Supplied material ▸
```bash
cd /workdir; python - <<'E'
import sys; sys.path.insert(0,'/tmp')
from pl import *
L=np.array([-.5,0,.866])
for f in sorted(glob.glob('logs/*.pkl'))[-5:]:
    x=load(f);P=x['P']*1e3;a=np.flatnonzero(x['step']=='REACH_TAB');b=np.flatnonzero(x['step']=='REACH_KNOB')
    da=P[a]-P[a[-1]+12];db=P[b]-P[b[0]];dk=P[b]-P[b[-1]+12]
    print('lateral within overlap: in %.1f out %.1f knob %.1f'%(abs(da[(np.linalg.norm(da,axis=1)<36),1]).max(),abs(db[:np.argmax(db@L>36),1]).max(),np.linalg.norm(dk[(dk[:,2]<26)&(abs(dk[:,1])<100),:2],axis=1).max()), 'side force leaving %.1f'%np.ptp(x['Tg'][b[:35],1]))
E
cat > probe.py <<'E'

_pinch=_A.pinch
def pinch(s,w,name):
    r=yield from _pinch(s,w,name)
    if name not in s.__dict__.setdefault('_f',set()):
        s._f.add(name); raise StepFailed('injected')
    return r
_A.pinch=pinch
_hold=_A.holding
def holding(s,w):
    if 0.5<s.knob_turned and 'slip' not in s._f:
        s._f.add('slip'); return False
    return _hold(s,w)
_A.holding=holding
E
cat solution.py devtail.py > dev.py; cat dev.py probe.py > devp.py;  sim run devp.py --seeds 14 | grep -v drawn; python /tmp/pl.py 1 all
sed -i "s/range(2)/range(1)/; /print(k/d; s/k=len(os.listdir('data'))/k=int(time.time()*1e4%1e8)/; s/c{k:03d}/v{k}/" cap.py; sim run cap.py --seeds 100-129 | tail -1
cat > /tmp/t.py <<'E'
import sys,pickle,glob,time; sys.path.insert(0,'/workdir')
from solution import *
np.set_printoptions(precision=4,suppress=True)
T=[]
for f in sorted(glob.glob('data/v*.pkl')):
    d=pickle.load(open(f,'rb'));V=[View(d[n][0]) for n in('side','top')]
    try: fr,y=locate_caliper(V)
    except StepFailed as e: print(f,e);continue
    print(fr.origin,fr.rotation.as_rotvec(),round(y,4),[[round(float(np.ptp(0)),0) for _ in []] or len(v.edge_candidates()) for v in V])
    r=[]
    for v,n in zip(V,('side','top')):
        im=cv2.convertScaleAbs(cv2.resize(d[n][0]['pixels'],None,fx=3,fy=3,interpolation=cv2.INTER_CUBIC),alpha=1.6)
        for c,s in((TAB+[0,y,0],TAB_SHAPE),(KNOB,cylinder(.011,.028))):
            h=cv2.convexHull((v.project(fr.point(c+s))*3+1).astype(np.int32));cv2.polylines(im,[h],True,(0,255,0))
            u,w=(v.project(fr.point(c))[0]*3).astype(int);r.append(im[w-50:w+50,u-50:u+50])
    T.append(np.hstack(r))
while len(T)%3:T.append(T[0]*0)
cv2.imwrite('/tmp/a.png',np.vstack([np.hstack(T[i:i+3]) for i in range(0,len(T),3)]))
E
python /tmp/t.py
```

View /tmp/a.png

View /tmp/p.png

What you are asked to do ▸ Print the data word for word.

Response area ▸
```bash
cd /workdir; python - <<'E'
import sys; sys.path.insert(0,'/tmp')
from pl import *
L=np.array([-.5,0,.866])
for f in sorted(glob.glob('logs/*.pkl'))[-5:]:
    x=load(f);P=x['P']*1e3;a=np.flatnonzero(x['step']=='REACH_TAB');b=np.flatnonzero(x['step']=='REACH_KNOB')
    da=P[a]-P[a[-1]+12];db=P[b]-P[b[0]];dk=P[b]-P[b[-1]+12]
    print('lateral within overlap: in %.1f out %.1f knob %.1f'%(abs(da[(np.linalg.norm(da,axis=1)<36),1]).max(),abs(db[:np.argmax(db@L>36),1]).max(),np.linalg.norm(dk[(dk[:,2]<26)&(abs(dk[:,1])<100),:2],axis=1).max()), 'side force leaving %.1f'%np.ptp(x['Tg'][b[:35],1]))
E
cat > probe.py <<'E'

_pinch=_A.pinch
def pinch(s,w,name):
    r=yield from _pinch(s,w,name)
    if name not in s.__dict__.setdefault('_f',set()):
        s._f.add(name); raise StepFailed('injected')
    return r
_A.pinch=pinch
_hold=_A.holding
def holding(s,w):
    if 0.5<s.knob_turned and 'slip' not in s._f:
        s._f.add('slip'); return False
    return _hold(s,w)
_A.holding=holding
E
cat solution.py devtail.py > dev.py; cat dev.py probe.py > devp.py;  sim run devp.py --seeds 14 | grep -v drawn; python /tmp/pl.py 1 all
sed -i "s/range(2)/range(1)/; /print(k/d; s/k=len(os.listdir('data'))/k=int(time.time()*1e4%1e8)/; s/c{k:03d}/v{k}/" cap.py; sim run cap.py --seeds 100-129 | tail -1
cat > /tmp/t.py <<'E'
import sys,pickle,glob,time; sys.path.insert(0,'/workdir')
from solution import *
np.set_printoptions(precision=4,suppress=True)
T=[]
for f in sorted(glob.glob('data/v*.pkl')):
    d=pickle.load(open(f,'rb'));V=[View(d[n][0]) for n in('side','top')]
    try: fr,y=locate_caliper(V)
    except StepFailed as e: print(f,e);continue
    print(fr.origin,fr.rotation.as_rotvec(),round(y,4),[[round(float(np.ptp(0)),0) for _ in []] or len(v.edge_candidates()) for v in V])
    r=[]
    for v,n in zip(V,('side','top')):
        im=cv2.convertScaleAbs(cv2.resize(d[n][0]['pixels'],None,fx=3,fy=3,interpolation=cv2.INTER_CUBIC),alpha=1.6)
        for c,s in((TAB+[0,y,0],TAB_SHAPE),(KNOB,cylinder(.011,.028))):
            h=cv2.convexHull((v.project(fr.point(c+s))*3+1).astype(np.int32));cv2.polylines(im,[h],True,(0,255,0))
            u,w=(v.project(fr.point(c))[0]*3).astype(int);r.append(im[w-50:w+50,u-50:u+50])
    T.append(np.hstack(r))
while len(T)%3:T.append(T[0]*0)
cv2.imwrite('/tmp/a.png',np.vstack([np.hstack(T[i:i+3]) for i in range(0,len(T),3)]))
E
python /tmp/t.py
```

View /tmp/a.png

View /tmp/p.png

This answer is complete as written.